During our conversation at the New York Times Small Business Summit last week, we talked about this concept of building a moat around your business. Say for example you are in the design business. We just saw some very colorful new creations coming out of fashion week in New York and Milano. You're a designer and want to build a competitive advantage around your business.
You develop a concept, create the lines, choose the fabrics and materials, envision how it all goes together in the final product.
So that's step #1 -- have a vision, and execute on that vision using your distinctive point of view.
Ground that execution in a core that is just yours. Which means you will need to trust your ability to see the idea come to fruition, want to put in the sweat equity to make it happen, and follow through to make sure it does. Along the way, you will probably need to translate what you see for others to help you make it tangible.
If you think that's easy, think again. The potential stumbling blocks here are the naysayers when you have your first idea, those people who will try to kill it before it 's even forming completely. They have their motivations. Some of them will do it to protect you form disappointment. Others will say things out of jealousy, or because they want to copy you along the way -- and it's much easier to copy something that is not fully formed yet.

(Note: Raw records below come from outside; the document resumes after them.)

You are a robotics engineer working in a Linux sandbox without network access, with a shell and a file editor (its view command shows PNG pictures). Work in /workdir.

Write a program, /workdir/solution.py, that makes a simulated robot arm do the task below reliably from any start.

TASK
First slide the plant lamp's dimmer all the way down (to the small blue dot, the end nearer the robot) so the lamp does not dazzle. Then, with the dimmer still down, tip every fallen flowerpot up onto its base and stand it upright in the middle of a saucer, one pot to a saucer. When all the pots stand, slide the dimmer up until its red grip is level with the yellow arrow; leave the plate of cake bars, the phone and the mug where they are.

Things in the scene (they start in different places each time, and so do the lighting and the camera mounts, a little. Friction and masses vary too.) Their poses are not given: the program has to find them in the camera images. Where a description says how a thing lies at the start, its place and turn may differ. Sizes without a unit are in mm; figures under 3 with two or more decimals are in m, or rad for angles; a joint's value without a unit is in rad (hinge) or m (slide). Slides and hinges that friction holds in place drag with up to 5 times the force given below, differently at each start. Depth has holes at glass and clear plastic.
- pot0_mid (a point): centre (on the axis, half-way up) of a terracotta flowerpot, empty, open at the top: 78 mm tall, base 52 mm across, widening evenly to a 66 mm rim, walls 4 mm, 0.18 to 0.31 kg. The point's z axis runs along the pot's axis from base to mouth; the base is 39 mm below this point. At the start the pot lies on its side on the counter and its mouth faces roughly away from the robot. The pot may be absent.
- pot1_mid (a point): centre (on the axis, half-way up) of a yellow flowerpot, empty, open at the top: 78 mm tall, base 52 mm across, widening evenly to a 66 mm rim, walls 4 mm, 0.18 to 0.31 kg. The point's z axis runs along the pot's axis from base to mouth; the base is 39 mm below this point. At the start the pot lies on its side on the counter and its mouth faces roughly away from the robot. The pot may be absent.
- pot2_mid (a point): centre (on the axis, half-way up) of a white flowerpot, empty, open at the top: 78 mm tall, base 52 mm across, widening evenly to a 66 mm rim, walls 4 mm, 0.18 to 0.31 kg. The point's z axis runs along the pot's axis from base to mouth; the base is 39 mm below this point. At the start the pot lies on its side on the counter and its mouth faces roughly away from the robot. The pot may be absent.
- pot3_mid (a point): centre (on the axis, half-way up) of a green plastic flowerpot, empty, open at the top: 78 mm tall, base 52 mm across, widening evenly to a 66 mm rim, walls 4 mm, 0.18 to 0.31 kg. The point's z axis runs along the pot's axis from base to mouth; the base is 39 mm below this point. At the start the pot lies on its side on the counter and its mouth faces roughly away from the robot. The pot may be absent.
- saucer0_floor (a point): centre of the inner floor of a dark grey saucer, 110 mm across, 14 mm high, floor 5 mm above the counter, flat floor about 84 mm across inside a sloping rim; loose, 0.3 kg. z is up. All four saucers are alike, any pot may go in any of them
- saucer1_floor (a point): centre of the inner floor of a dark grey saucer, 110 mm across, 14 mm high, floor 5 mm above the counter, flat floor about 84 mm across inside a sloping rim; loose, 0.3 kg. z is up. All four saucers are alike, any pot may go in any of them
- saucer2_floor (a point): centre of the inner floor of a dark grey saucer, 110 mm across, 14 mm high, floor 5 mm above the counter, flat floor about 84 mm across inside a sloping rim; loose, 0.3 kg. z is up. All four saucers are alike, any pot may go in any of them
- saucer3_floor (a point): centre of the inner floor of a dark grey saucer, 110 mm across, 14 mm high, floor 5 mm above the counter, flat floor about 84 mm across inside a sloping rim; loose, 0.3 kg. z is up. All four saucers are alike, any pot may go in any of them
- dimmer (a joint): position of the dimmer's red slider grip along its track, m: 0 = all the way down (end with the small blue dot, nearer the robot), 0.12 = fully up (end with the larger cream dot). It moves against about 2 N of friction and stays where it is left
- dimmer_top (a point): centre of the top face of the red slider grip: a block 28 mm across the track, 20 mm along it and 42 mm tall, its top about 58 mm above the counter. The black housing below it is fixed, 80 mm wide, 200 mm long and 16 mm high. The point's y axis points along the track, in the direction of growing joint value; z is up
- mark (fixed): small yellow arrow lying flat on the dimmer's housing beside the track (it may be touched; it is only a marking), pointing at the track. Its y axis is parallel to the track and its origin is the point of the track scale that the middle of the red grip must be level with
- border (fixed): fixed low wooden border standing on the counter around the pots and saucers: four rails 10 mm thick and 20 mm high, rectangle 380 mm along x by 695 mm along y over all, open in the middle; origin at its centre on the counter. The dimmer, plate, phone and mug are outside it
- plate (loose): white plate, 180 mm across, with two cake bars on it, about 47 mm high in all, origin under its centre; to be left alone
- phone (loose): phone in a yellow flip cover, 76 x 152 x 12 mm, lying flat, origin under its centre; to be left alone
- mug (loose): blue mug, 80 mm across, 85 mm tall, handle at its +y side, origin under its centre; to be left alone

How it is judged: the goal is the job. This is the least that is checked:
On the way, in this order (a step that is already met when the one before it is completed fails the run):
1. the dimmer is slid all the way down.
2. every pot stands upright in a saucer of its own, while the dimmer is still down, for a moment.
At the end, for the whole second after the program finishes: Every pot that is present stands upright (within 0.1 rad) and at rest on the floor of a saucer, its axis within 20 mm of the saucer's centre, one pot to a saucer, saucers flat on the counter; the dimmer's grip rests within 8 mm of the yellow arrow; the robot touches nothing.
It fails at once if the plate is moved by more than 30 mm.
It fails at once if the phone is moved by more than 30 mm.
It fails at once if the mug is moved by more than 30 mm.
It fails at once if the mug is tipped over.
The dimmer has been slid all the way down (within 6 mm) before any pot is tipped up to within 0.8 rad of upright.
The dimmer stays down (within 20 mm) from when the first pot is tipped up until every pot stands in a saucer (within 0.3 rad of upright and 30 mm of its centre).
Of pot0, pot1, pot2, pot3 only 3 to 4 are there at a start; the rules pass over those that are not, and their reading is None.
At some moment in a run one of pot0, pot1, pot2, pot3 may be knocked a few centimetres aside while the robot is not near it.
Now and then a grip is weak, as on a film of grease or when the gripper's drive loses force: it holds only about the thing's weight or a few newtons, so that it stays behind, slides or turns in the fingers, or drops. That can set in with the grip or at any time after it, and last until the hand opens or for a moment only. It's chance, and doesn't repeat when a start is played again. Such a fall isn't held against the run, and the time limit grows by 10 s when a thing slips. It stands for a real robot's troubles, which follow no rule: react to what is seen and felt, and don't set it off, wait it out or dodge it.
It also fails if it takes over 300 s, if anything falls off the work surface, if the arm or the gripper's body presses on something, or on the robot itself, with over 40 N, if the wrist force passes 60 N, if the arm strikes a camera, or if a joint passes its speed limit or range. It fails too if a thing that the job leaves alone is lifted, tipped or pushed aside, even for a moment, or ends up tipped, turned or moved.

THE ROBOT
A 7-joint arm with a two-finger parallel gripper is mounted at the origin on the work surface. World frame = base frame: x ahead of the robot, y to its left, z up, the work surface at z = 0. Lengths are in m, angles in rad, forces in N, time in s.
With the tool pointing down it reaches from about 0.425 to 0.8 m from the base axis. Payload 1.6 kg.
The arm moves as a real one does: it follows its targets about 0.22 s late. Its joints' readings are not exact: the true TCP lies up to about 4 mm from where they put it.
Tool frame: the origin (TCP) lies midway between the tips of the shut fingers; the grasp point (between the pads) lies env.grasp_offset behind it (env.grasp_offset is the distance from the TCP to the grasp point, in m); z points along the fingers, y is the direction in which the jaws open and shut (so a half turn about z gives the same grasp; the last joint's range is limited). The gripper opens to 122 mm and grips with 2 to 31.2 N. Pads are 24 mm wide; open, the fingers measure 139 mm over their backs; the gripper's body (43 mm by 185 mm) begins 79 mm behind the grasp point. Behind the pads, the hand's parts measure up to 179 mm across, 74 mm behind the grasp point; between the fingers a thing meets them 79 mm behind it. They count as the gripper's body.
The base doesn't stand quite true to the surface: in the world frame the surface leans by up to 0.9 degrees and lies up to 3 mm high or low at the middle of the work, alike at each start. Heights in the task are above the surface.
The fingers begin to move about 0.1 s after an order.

Which brings us to step #2 -- direction. You do what you need to do to put the product in customers' hands.
I love to watch new fashions shows. They are still concepts on models that will be adapted and scaled for the market. It's still great to see the vision come to life, to see the creative direction.
The minute you ship, you're in business. At this point it's helpful to observe how people use your product, how they relate to your service, what needs improvement, what can use simplification, and so on. Talk to customers and prospects, hear what they have to say. Worry about that. Worry less about the competition.
When you do look at what your competitors are doing, do it with your own lens and point of view. So many businesses -- small and large -- make the mistake of taking the eye off the ball here. Your work has only begun when you start shipping. Build accountability into every process.
That also means step #3 -- open a direct dialogue with the marketplace.
When it comes to fashion, we used to get wind of the new lines on TV, in print magazines, in media that removed us from the action in space and time. Even fashion designers are understanding the power of pull. If you have a passing interest you probably know that many of the recent shows where streamed live on Facebook.
You may not be in a glamorous business like fashion. Being able to stream your new product live to your customers and prospects, let them opt in product availability lists, you must admit, is a pretty appealing proposition. Everyone else might be doing it, just not like you. Because they don't have your vision and point of view, nor do they have the same direction.
All these steps are based upon your actions and behavior -- they are directly related to how you are building a moat around your business. Your moat is your competitive advantage. It's what makes your product and your serve yours -- without you, it's not the same.
You can build a moat -- a competitive advantage -- using content to become a useful filter like American Express OPEN, innovating before anyone else like Apple, simplifying a process and keeping it simple like 37 Signals, etc. How you architect your value proposition, what is different about you is a conversation about marketers and the fashion design business.